Sexta-feira, 12 de Novembro de 2010

Conto IX Parte

Mais um novo episodio, episódio anterior... aqui.

 

 

Já não sabia se me sentia pior agora ou se antes de ter entrado. Estava-me a sentir uma completa intrusa apesar da hospitalidade oferecida, e aquele silencio que se tinha instalado estava-me a deixar ainda mais desconfortável. E não parecia que era só eu que me estava a sentir assim, pelo menos foi a sensação que aquele silêncio me estava a dar.

- É melhor ir-me embora…

Olhei-o na esperança que me dissesse que não, mas a calma instalou-se mais uma vez.

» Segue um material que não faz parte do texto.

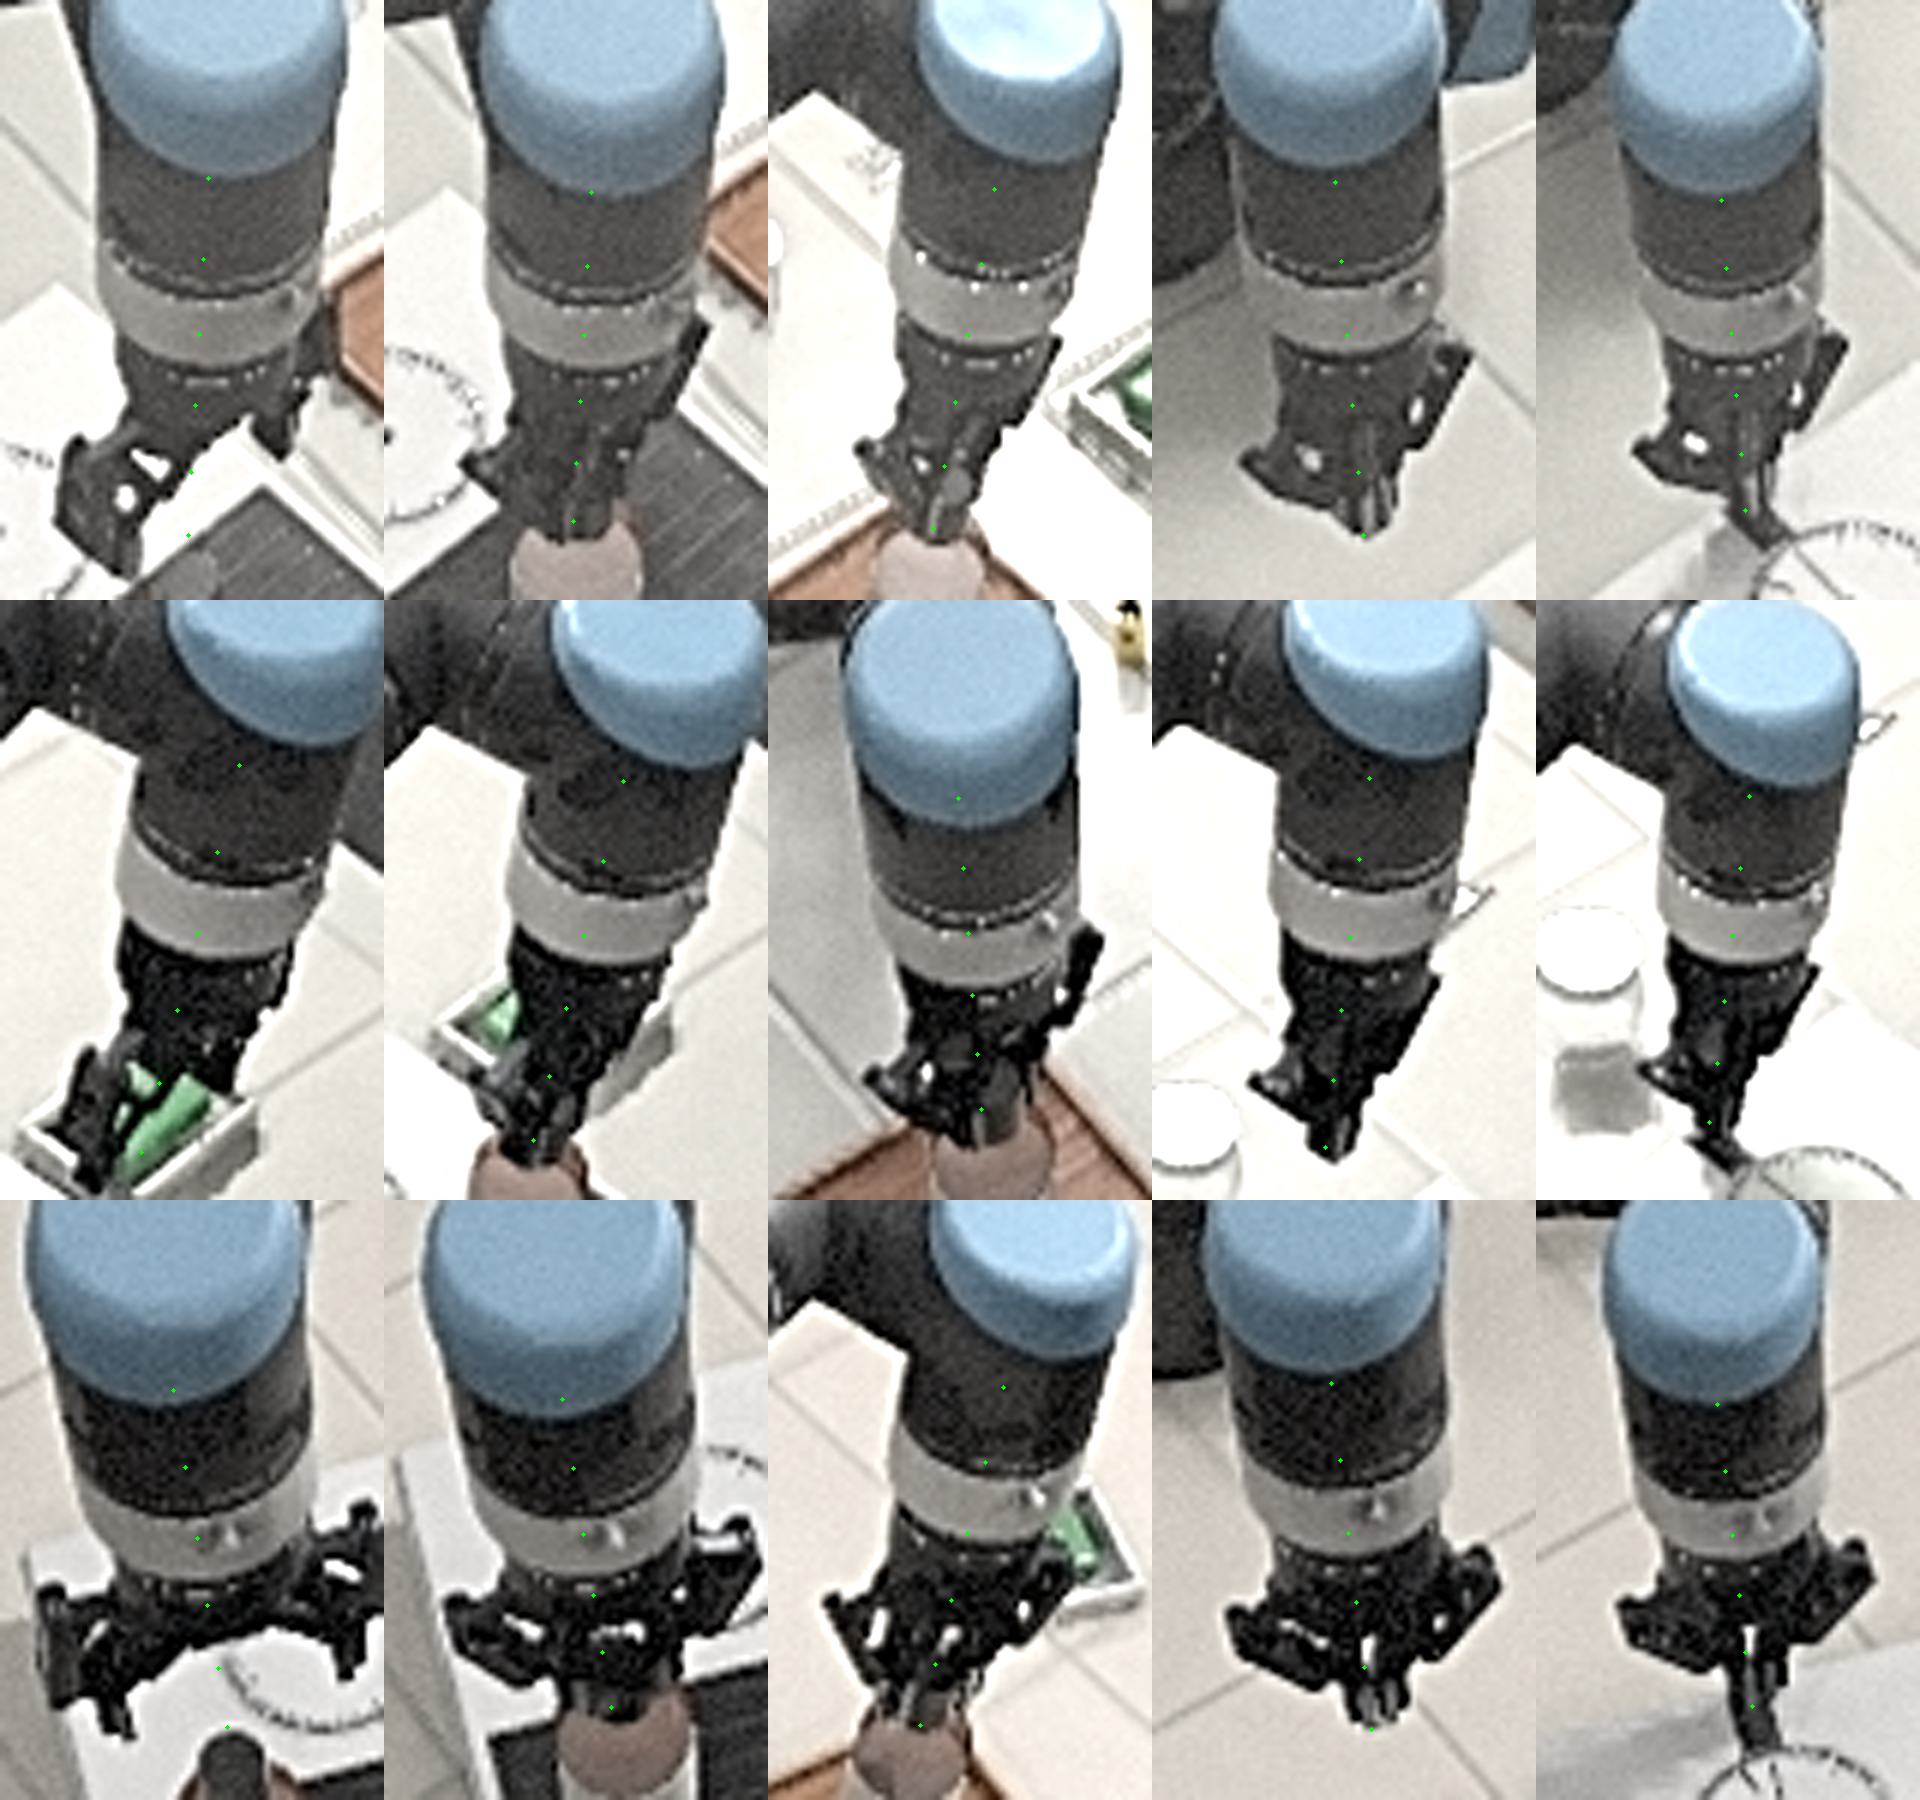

Levantei-me e preparava-me para me ir embora, quando uma mão me agarrou um braço e me impediu de progredir.

- Não vá. Não vale a pena ir-se meter novamente na tempestade. Ainda apanha alguma gripe sem necessidade. Vamos até ao pé da lareira para ver se enxuga a sua roupa.

Senti um arrepio que me subiu a espinha sem que pudesse ter evitado. Apanhada de surpresa naquele toque, fiquei estática por instantes.

Foram as maiores trocas de palavras que Pedro tinha tido até agora comigo. Sentamo-nos em silêncio a aquecer-nos. Senti que me observava disfarçadamente, sentia o seu olhar a avaliar-me, não no sentido de mulher, mas como pessoa.

- Moras por estas bandas? Posso tratar-te por tu?

-Não, moro a 70 klms. Sim, podes.

- De passeio portanto…

- Sim, estava. Se o clima não o tivesse estragado.

- O clima aqui é demasiado imprevisível. Só que há quem teime vir para cá passar férias mesmo assim todos os anos.

- Não se pode condenar. Todos gostam de momentos de paz e de diversão com a família durante as ferias.

- És pescador? Resolvi arriscar.

- Sim, nas horas vagas. Soltou uma gargalhada que ecoou na sala… Não, estou a brincar, sou pescador não para comercializar mas apenas para mim.

- Gostas de viver aqui sozinho?...

- Gosto. Ninguém me incomoda.

- E não te sentes demasiado isolado por estas bandas?

- Estou bem assim.

Pareceu-me incomodado e repisar os motivos de tal opção de vida talvez fosse um erro.

A tempestade lá fora parecia ter acalmado. Ainda se sentia o barulho da chuva com intensidade mas o vento já não soprava com a mesma energia. A tempestade tinha dado lugar a um dia de chuva normal.

- Mais um pouco e já possa regressar a casa…

- Sim, parece que se esta a compor… - Depois de dar uma rápida olhadela do lado de lá da janela.

Pedro estava a ser um mistério apesar de a conversa ter progredido agora sobre os interesses locais, sobre a vila, ou até sobre a sua actividade.